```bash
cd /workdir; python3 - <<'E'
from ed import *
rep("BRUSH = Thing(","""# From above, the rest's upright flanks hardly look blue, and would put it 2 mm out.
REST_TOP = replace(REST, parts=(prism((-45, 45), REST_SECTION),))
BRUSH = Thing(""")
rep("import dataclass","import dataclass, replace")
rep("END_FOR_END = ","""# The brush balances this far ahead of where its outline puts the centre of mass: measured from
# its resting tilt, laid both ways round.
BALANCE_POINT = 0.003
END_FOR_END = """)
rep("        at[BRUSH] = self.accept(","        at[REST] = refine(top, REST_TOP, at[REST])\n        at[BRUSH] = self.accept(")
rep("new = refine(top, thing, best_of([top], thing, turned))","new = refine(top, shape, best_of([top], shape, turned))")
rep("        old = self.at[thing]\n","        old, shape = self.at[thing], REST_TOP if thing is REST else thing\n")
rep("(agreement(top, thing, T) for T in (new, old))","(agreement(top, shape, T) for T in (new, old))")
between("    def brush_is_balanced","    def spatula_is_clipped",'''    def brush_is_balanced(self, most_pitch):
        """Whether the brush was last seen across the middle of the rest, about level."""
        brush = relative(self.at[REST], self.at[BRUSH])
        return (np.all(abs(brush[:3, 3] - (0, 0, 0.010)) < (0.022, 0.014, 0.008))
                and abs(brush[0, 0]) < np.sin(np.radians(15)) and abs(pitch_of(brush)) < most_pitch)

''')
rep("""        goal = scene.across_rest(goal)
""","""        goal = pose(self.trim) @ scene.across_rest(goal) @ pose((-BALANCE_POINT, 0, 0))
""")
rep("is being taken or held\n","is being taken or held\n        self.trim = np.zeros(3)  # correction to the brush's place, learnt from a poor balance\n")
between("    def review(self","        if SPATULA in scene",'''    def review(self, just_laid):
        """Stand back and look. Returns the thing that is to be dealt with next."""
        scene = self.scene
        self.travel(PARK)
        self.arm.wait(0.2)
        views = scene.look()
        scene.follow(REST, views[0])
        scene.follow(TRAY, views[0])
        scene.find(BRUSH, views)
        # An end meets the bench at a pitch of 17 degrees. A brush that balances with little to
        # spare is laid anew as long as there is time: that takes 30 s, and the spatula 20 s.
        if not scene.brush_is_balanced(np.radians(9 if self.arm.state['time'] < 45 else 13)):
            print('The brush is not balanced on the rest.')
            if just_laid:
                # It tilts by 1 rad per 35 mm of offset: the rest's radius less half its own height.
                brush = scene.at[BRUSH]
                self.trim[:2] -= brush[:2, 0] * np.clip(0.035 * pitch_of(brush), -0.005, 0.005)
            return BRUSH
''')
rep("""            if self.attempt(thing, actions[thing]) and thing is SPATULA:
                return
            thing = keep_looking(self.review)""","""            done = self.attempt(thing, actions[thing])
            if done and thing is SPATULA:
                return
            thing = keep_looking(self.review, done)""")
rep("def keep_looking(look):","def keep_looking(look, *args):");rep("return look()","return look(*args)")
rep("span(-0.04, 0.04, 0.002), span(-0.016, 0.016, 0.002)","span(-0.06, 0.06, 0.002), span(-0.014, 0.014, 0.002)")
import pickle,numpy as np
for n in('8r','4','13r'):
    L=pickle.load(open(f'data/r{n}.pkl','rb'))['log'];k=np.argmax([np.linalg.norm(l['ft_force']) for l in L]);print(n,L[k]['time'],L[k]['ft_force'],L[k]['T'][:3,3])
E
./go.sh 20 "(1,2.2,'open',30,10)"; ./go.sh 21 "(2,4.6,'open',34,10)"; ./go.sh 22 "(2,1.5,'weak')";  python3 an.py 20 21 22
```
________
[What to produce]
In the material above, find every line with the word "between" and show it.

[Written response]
between("    def brush_is_balanced","    def spatula_is_clipped",'''    def brush_is_balanced(self, most_pitch):
between("    def review(self","        if SPATULA in scene",'''    def review(self, just_laid):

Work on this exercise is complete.